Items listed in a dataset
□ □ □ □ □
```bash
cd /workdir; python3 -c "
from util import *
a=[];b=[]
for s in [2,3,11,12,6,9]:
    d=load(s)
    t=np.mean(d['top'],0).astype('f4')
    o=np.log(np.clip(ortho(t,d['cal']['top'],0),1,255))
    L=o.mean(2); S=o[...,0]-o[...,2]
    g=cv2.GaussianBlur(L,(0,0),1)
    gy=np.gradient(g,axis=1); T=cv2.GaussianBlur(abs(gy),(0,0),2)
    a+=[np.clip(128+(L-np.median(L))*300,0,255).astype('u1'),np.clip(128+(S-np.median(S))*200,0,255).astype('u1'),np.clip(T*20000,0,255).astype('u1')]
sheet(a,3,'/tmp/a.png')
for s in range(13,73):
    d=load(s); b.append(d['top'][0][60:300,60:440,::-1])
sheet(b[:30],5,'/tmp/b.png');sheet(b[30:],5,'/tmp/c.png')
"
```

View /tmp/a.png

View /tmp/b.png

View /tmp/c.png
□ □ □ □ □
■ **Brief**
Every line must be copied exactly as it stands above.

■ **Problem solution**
```bash
cd /workdir; python3 -c "
from util import *
a=[];b=[]
for s in [2,3,11,12,6,9]:
    d=load(s)
    t=np.mean(d['top'],0).astype('f4')
    o=np.log(np.clip(ortho(t,d['cal']['top'],0),1,255))
    L=o.mean(2); S=o[...,0]-o[...,2]
    g=cv2.GaussianBlur(L,(0,0),1)
    gy=np.gradient(g,axis=1); T=cv2.GaussianBlur(abs(gy),(0,0),2)
    a+=[np.clip(128+(L-np.median(L))*300,0,255).astype('u1'),np.clip(128+(S-np.median(S))*200,0,255).astype('u1'),np.clip(T*20000,0,255).astype('u1')]
sheet(a,3,'/tmp/a.png')
for s in range(13,73):
    d=load(s); b.append(d['top'][0][60:300,60:440,::-1])
sheet(b[:30],5,'/tmp/b.png');sheet(b[30:],5,'/tmp/c.png')
"
```

View /tmp/a.png

View /tmp/b.png

View /tmp/c.png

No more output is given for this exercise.